In 2015, Branstad appointed her to the Early Childhood State Board, which is charged with creating a comprehensive vision for early childhood care, education and health care.

Last May, when Branstad was appointed U.S. ambassador to the People’s Republic of China, Reynolds, a fifth-generation Iowan, took over as governor. Her selection of Averill to the credit union position was one of her first appointments.

“I admire Katie’s drive to make a difference,” Gov. Reynolds told The Messenger. “Our paths crossed through her charity, JOY of Reading. What impressed me most about Katie was the way she turned the unthinkable loss of her daughter into unmeasurable joy for hundreds of other children in her community. She’s poured her life into distributing books as a way to remember her daughter and help other kids learn to read. She’s making a difference in so many lives, and it’s one of the many reasons I respect her so much and am so proud to have her as part of my team.”

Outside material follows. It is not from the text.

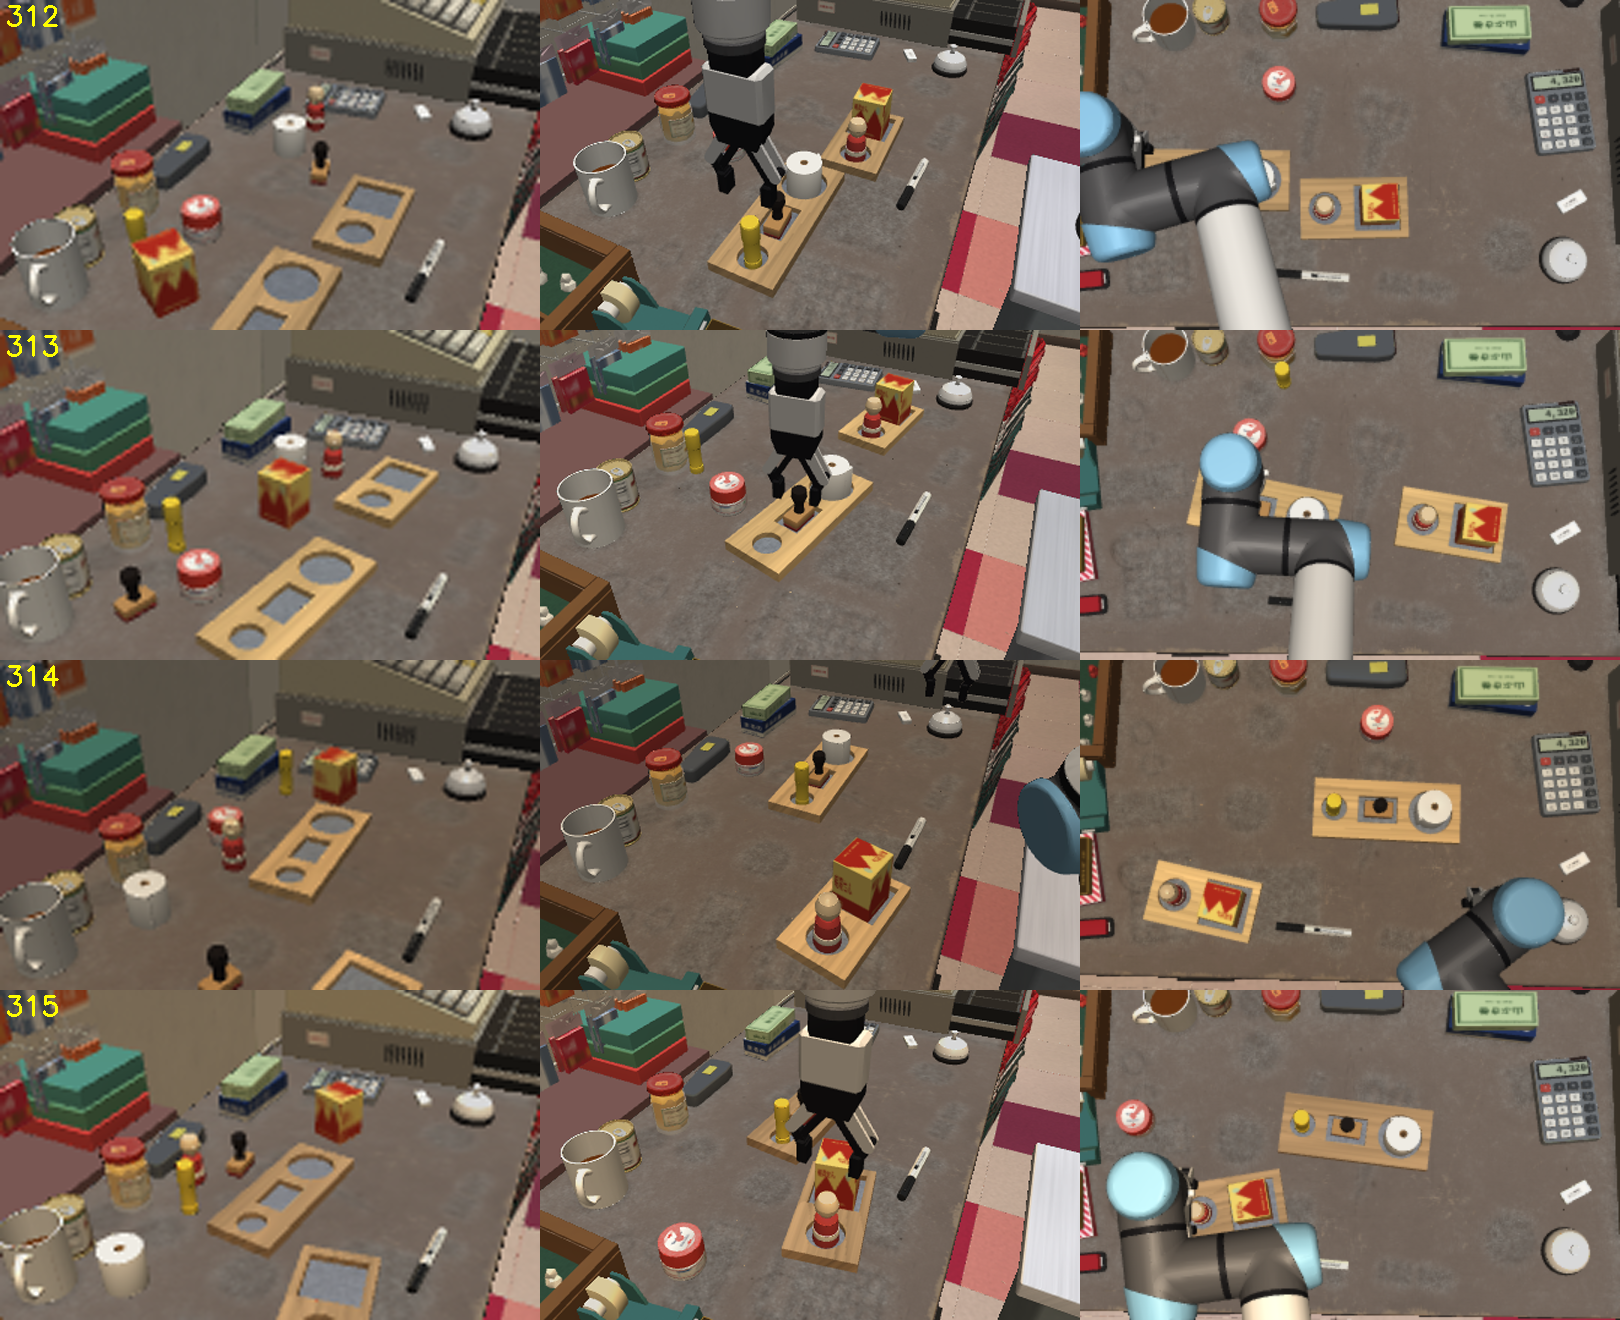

Katie and Tim live in a condo in a downtown Des Moines building — two blocks from the State Capitol — that was built in 1887. Tim works as business development manager for Country Maid, a pastry manufacturing business based in West Bend.

“Whenever people ask me my hometown, I never hesitate to say Fort Dodge,” she said. “The influences I had throughout my career and friendships and getting to know parents of my children’s friends. Growing up there taught me tenacity, compassion, creativity — and has brought wonderful friendships. With certainty, that is who I am.”